É preciso um bocado de inteligência para dosar as “sutilezas” ao desvelar bastidores da vida (religiosa e capitalista) e da arte (de interpretar/representar) de forma tão crítica e ácida..., mas sem jamais perder a ternura do bom humor. E, é claro, inteligência e malícia Joel e Ethan Coen têm em dobro. Sabem, como poucos criadores da sétima arte, solidificar o que está no ar e sutilmente deixar que esta plataforma se desmanche por si só..., como, por exemplo, nas antológicas sequências de reunião de um sacerdote católico e um ortodoxo, um pastor protestante e um rabino para analisar a personificação do mítico Jesus Cristo (que para muitos seria filho de Deus) em filmes, e o desconcertante (!!!) discurso de um centurião aos pés da cruz de Cristo. Gostando ou não das suas abordagens (incômodas?), a verdade é que os Coens não subestimam o seu público, preferem fazê-lo pensar. 


Enfim, considerando a genialidade do argumento e do roteiro de Ave, César!; o seu elenco (que também inclui Ralph Fiennes, Jonah Hill, Frances McDormand, Alison Pill, Wayne Knight, David Krumholtz, Christopher Lambert, entre outras estrelas) em perfeita sintonia; a produção impecável na reconstituição de época; que, assim como na ficção Brazil (1985), de Terry Gilliam, na minha leitura da fascinante comedia dos Coens também vi indícios de um Brasil (até de rede social) atual, em ebulição política, econômica e religiosa..., para mim, já estaria entre os melhores filmes do ano!

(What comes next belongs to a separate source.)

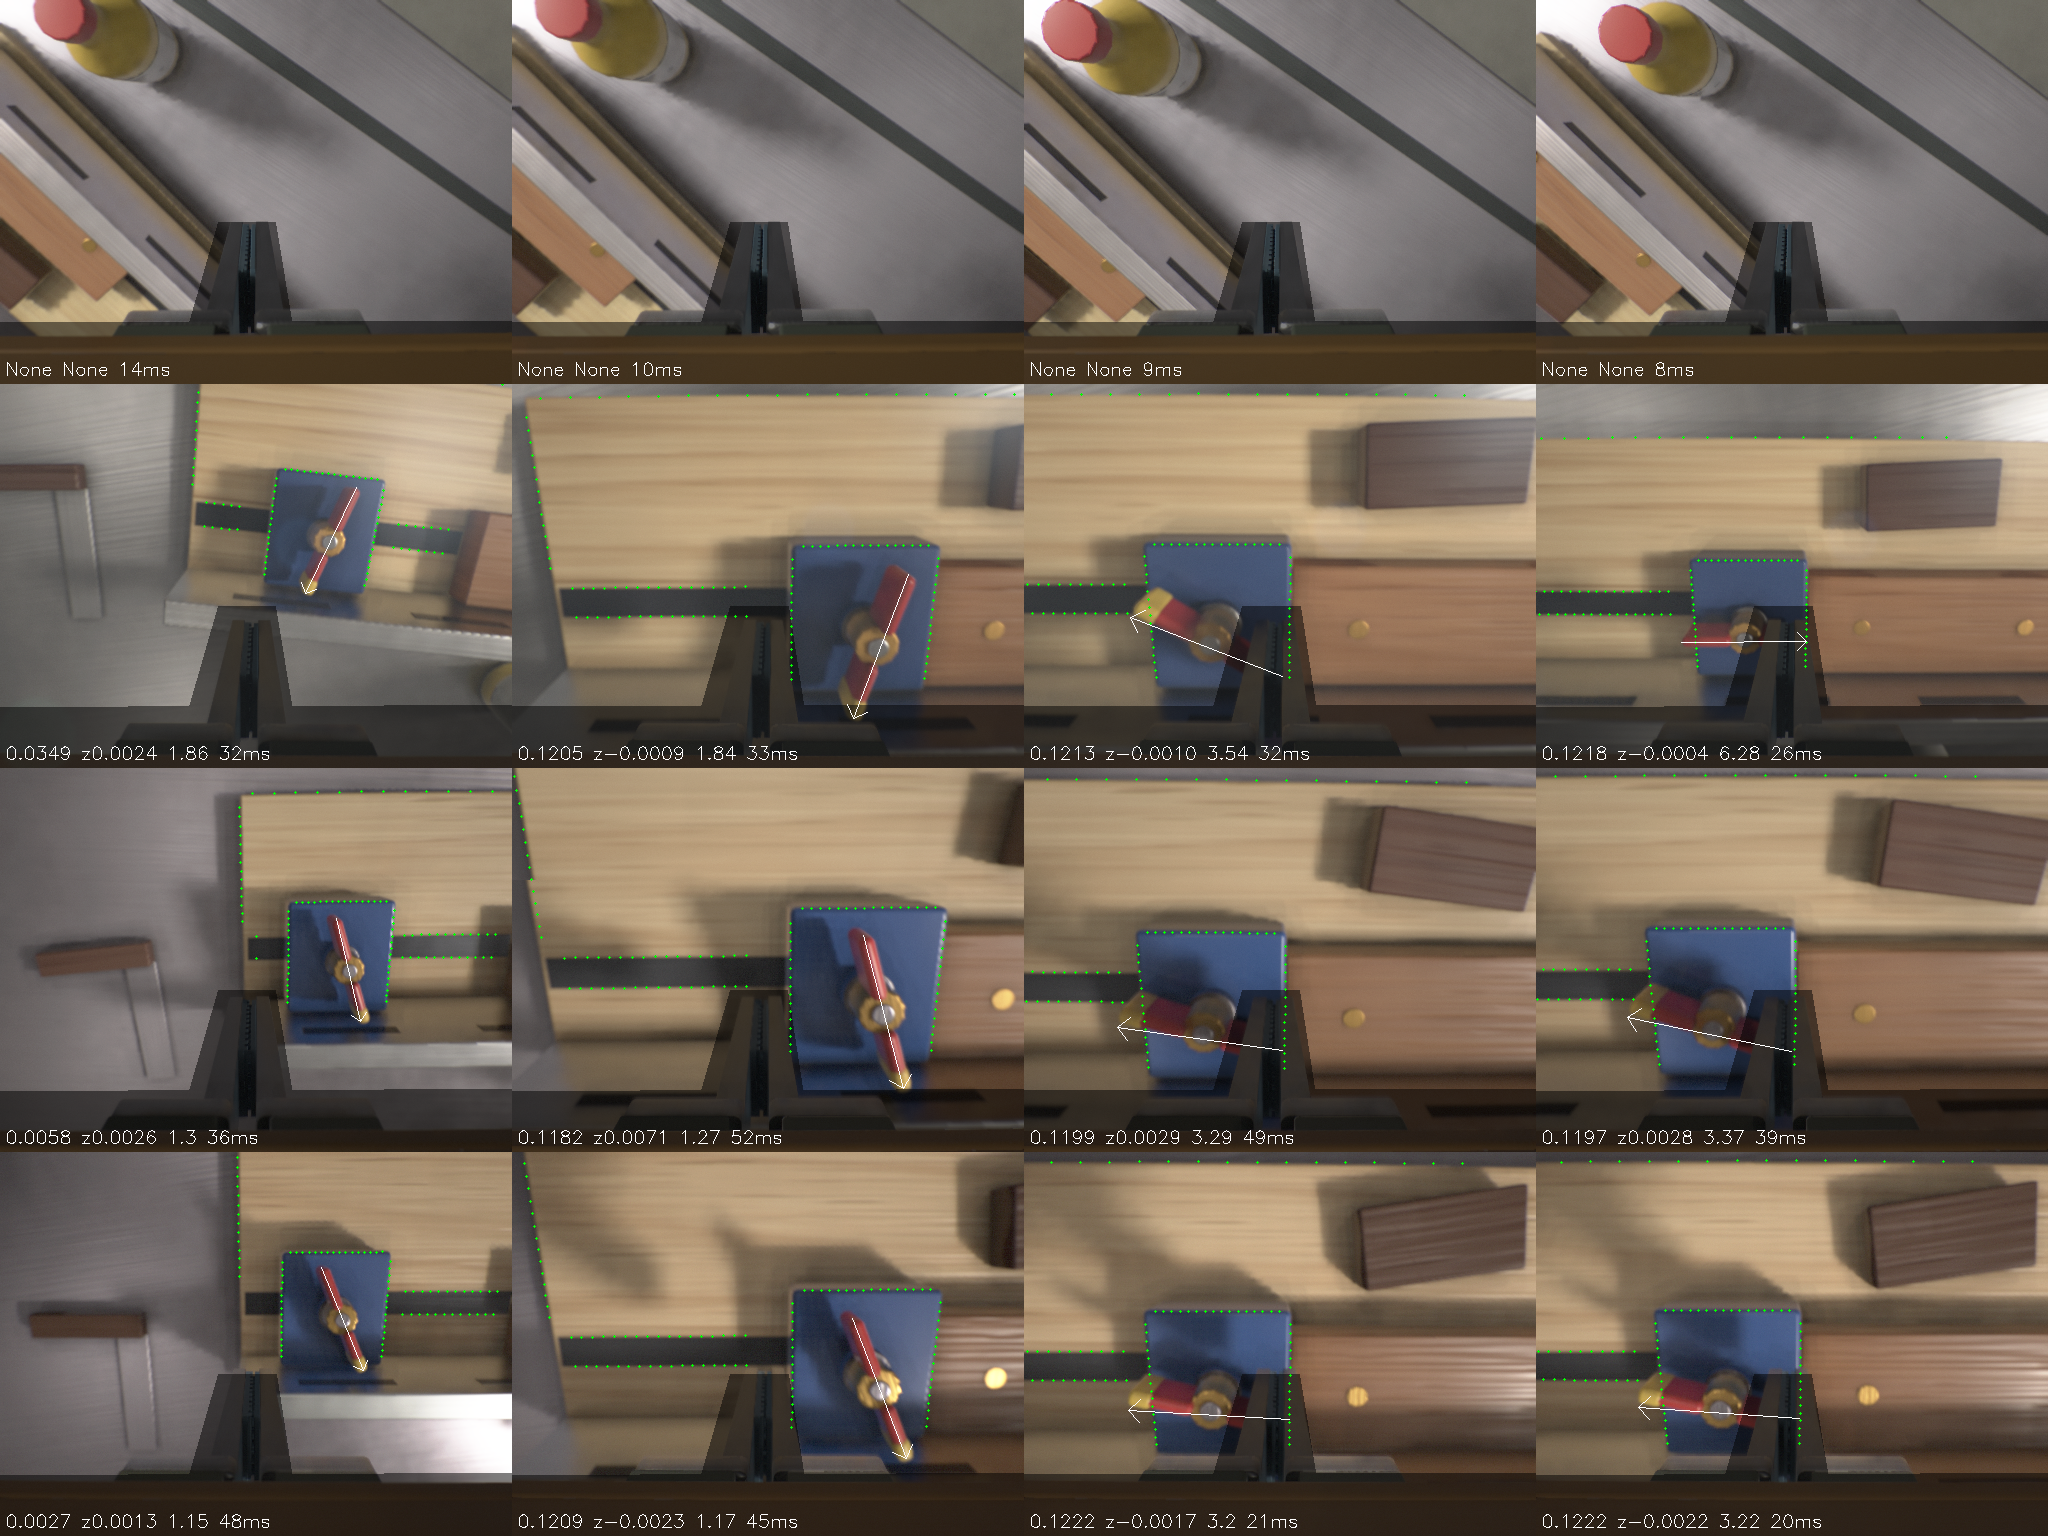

Ave, César! é um excelente desafio (muito além das referências cinematográficas) para aquele público sagaz que sabe a diferença entre um conteúdo de qualidade e um mero jogo de cena. Curioso? Vá e veja onde você encaixaria tão provocante metáfora. Ou, se não está nem aí para alegorias, divirta-se (do mesmo jeito) com os trocadilhos, digamos, capitalistas...

Nenhum comentário:

Postar um comentário

Related Posts Plugin for WordPress, Blogger...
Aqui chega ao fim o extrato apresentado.